L’ Associazione Culturale L’Indifferenziato ha deciso di rinnovare il suo impegno nella creazione e nello sviluppo della manifestazione “Viva l’Italia Che Resiste”: il 25 Aprile 2014, infatti, si terrà la seconda edizione dell’evento organizzato in occasione della Festa della Liberazione.  Il felice esito dell’Aprile scorso ci rende, da una parte, orgogliosi del percorso che abbiamo intrapreso, dall’altra, coscienti dell’importanza e della scottante attualità delle tematiche collegate alla Resistenza italiana. Lavoriamo, a questo progetto, essendo fermamente convinti dell’importanza storica che questo particolare e drammatico periodo ha avuto nel nostro Paese, consapevoli di dover ringraziare ed onorare dei giovani come noi per la nostra libertà, certi dell’importanza e dell’esigenza di una profonda riflessione sulla nostra democrazia. Continuiamo il nostro percorso perché c’è bisogno di Resistere, oggi come ieri, di fronte ai soprusi dei potenti, di fronte ad una società ingiusta che continua a far crescere le disuguaglianze, di fronte a tutte le negazioni dei diritti alle quali assistiamo quotidianamente. Sentiamo il bisogno di ribadire ancora una volta l’importanza dei principi della Costituzione che sono la base ideale della nostra associazione, dai quali siamo mossi e che oggi più che mai vengono messi continuamente in discussione. Insomma non ci rassegniamo all’assurda ed inconcepibile idea che questa sia una festa morta e che questi principi siano antichi.

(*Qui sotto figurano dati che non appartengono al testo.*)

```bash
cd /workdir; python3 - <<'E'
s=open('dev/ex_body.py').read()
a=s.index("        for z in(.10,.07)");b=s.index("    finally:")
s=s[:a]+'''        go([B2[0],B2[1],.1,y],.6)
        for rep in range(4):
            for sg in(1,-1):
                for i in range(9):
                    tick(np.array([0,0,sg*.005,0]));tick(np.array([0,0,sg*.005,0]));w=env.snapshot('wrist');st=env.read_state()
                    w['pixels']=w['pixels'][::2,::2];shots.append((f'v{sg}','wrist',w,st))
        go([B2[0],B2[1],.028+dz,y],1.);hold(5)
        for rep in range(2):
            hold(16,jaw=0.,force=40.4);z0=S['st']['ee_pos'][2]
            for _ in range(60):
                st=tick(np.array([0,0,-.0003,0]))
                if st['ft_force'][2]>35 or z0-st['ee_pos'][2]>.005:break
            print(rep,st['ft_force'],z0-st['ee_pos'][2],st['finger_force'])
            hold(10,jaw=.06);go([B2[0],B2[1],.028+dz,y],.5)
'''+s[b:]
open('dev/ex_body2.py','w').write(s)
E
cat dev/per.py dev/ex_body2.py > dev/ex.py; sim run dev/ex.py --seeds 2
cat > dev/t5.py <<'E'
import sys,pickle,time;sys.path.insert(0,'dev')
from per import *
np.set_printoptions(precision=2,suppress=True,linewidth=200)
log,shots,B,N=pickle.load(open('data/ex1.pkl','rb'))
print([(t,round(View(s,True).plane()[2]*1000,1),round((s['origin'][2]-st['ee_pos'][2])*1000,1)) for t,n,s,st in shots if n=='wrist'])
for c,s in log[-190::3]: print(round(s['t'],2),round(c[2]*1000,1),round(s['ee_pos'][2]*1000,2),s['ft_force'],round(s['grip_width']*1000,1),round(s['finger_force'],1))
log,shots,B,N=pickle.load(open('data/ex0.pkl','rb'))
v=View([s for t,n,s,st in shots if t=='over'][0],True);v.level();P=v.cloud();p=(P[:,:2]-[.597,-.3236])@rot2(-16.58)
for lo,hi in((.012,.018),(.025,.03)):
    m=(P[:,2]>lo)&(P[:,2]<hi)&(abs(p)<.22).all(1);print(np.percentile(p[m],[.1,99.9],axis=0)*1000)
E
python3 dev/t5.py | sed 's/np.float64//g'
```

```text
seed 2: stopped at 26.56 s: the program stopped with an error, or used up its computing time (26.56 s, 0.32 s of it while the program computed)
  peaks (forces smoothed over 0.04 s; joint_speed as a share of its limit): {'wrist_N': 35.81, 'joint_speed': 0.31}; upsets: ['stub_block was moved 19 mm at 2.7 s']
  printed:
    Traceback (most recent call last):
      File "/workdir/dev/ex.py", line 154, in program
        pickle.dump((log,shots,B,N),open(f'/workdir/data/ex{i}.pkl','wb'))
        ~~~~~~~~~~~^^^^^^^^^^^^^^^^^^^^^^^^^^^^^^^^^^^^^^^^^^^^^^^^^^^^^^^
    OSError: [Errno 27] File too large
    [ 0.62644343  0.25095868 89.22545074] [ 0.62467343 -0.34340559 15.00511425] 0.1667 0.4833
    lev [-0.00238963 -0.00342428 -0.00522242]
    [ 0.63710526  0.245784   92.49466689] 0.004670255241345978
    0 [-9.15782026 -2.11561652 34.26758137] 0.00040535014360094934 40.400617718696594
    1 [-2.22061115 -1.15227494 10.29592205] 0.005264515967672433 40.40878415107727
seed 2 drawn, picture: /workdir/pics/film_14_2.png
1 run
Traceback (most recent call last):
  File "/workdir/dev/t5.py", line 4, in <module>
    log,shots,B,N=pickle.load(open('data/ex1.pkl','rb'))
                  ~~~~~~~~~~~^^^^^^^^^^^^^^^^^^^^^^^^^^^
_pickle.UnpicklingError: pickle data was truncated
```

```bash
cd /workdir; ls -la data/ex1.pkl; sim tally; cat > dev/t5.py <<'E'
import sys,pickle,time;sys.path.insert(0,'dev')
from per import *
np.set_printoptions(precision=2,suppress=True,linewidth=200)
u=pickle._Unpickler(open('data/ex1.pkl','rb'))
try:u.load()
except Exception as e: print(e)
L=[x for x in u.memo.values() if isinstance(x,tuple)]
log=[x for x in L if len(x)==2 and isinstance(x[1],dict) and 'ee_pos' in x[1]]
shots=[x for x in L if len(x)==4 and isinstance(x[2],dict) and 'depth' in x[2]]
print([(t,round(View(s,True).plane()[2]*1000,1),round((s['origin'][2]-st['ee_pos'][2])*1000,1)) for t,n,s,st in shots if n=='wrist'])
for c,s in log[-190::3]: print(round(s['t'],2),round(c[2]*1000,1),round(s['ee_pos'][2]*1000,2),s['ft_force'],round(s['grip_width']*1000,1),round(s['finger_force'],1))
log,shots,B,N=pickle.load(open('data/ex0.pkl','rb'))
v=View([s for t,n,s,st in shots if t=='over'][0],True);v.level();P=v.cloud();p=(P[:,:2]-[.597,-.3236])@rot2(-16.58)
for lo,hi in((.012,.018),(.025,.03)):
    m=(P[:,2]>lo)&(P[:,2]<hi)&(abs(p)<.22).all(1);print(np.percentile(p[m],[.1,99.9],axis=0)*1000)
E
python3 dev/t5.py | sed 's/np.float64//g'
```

Partigiani_sfilano_per_le_strade_di_milanoPer la seconda edizione, abbiamo deciso di abbracciare l’arte del teatro ai valori della resistenza: andrà infatti in scena a San Giovanni Incarico, lo spettacolo teatrale “Drug Gojko” dell’attore viterbese, Pietro Benedetti. Ringraziamo calorosamente il presidente dell’Anpi della provincia di Frosinone, Giovanni Morsillo, per il suo ausilio nella creazione dell’evento. SUL NOSTRO PORTALE E SULLA PAGINA FACEBOOK DELL’INDIFFERENZIATO, NEI PROSSIMI GIORNI, SARANNO COMUNICATI L’ORARIO E IL LUOGO DI SVOLGIMENTO DELLA MANIFESTAZIONE.

Lo spettacolo, “Drug Gojko”, andato in scena in importanti città italiane come Parma, Viterbo, Roma narra, come si evince dalla sua scheda di presentazione, sotto-forma di monologo, le vicende di Nello Marignoli, classe 1923, gommista viterbese, radiotelegrafista della Marina militare italiana sul fronte greco – albanese e, a seguito dell’8 settembre 1943, combattente partigiano nell’Esercito popolare di liberazione jugoslavo. Lo spettacolo, che si avvale della testimonianza diretta di Marignoli, riguarda la storia locale, nazionale ed europea assieme, nel dramma individuale e collettivo della Seconda guerra mondiale. Una storia militare, civile e sociale, riassunta nei trascorsi di un artigiano, vulcanizzatore, del Novecento, rievocati con un innato stile narrativo, emozionante quanto privo di retorica.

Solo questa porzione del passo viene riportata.